The victims of the murder were two brothers, Gasanguseyn and Nabi, who worked as shepherds. At the time of the killing, they were 19 and 17 years old, respectively. They were shot during a special operation conducted by law enforcement agencies of the Republic of Dagestan: SOG-5 of the Federal Security Service Directorate for Dagestan, the Center for Countering Extremism of the Ministry of Internal Affairs for Dagestan, the Federal Security Service of Russia, and the Department of the Ministry of Internal Affairs for the Shamil District.

== Biography of the brothers ==
The brothers Gasanguseyn (commonly called Hasan) and Nabi Gasanguseynov were born and raised in the village of Khindakh, part of the Goor rural settlement in the Shamil District of Dagestan, in the family of laborers Murtazali and Patimat Gasanguseynov. At the time of their murder, Hasan was 19 years old, making him two years older than his brother Nabi.

The boys had contrasting personalities: Hasan was gentle, measured, and calm, while Nabi was energetic, cheerful, and restless. Hasan had finished school, while Nabi left after the 9th grade to work alongside his brother to support their family. Both their parents were disabled. The family also included a younger sister, who was in the 7th grade at the time of the events.

The family of five mainly lived on the parents' disability benefits. The brothers worked as shepherds, earning about 59,000 rubles (approx. 1000$) for 4–5 months of work, typically during the season from late April to September.

== Circumstances of the murder ==
On August 23, 2016, the brothers—19-year-old Gasanguseyn and 17-year-old Nabi — were herding livestock at the Lagadib hamlet, 3–4 km from their village.
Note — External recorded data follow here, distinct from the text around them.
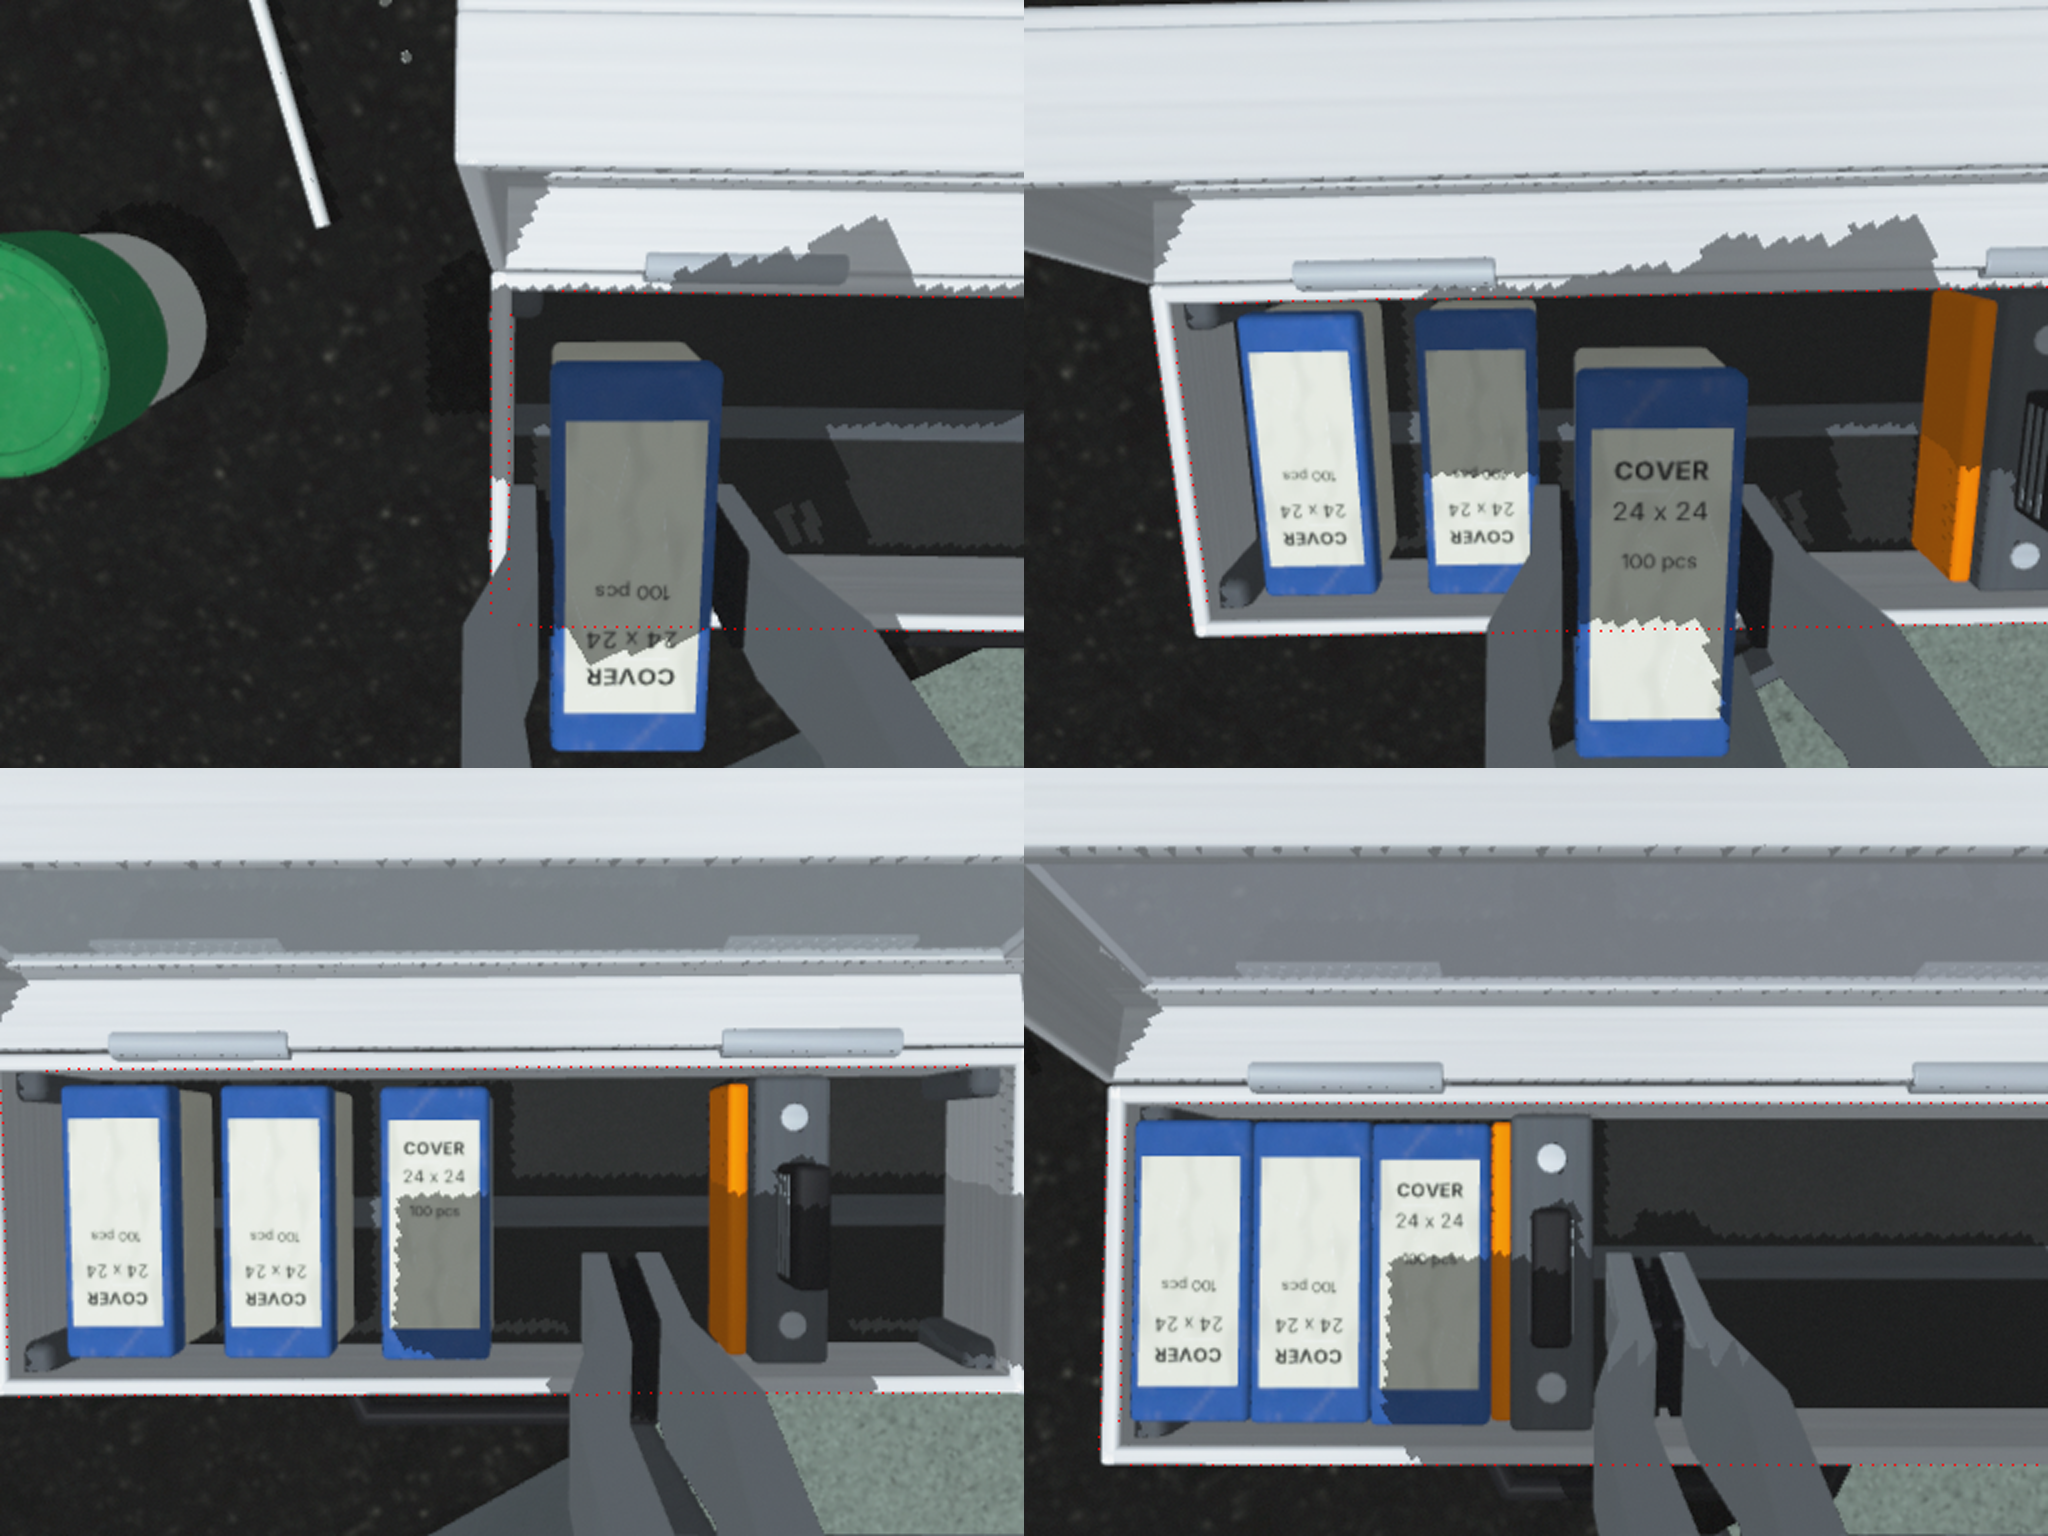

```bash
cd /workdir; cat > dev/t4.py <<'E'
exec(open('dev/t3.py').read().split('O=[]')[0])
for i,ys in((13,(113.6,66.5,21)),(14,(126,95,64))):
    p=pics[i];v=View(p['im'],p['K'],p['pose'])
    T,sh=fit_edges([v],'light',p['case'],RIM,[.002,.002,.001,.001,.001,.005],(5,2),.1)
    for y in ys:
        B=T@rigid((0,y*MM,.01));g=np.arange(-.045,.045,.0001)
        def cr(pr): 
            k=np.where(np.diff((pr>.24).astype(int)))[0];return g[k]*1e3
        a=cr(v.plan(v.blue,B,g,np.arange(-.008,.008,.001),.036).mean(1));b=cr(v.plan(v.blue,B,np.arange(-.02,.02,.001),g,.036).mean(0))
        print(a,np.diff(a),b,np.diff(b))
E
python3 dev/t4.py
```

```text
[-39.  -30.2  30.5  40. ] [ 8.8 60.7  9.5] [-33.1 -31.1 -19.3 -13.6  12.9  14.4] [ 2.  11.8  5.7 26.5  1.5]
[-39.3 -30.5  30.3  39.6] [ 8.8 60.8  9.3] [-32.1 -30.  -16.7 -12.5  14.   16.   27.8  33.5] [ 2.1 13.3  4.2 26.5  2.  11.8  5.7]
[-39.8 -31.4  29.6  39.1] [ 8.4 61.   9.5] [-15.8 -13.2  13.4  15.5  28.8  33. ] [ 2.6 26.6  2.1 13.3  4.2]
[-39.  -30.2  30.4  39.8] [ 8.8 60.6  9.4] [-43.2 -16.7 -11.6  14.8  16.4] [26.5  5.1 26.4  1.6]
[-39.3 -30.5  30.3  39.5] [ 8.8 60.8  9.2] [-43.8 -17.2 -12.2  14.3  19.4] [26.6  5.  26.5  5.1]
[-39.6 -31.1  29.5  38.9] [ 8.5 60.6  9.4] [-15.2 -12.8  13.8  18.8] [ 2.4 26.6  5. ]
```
Gasanguseyn tended to cattle, while his younger brother Nabi looked after the calves. That evening, after driving the livestock into pens, the brothers called their mother, asked her to fry fish for dinner, and started heading back to the village. However, they never arrived, and they did not answer their mother’s calls. Worried, she raised the alarm, and relatives began searching for them.

Around six in the morning, their uncle, Israpil Magomedov, found the brothers’ bodies discarded in bushes along the path to the pasture. Gasanguseyn and Nabi were lying face down, barefoot. Their bodies had been moved off the trail and thrown under bushes by the roadside, and bloodstains at the scene had been covered with sand. They were wearing oversized jackets that no one in the family recognized.

When the bodies were prepared for burial, it was revealed that Gasan had suffered eight gunshot wounds, and Nabi eleven, while the jackets had only two bullet holes each. Near the bodies, assault rifles, backpacks, and military boots were found, but the brothers' usual slippers were lying nearby. Magomedov called the villagers, and a crowd quickly gathered at the site of the shepherds’ execution. By then, police had also arrived with stretchers to retrieve the bodies.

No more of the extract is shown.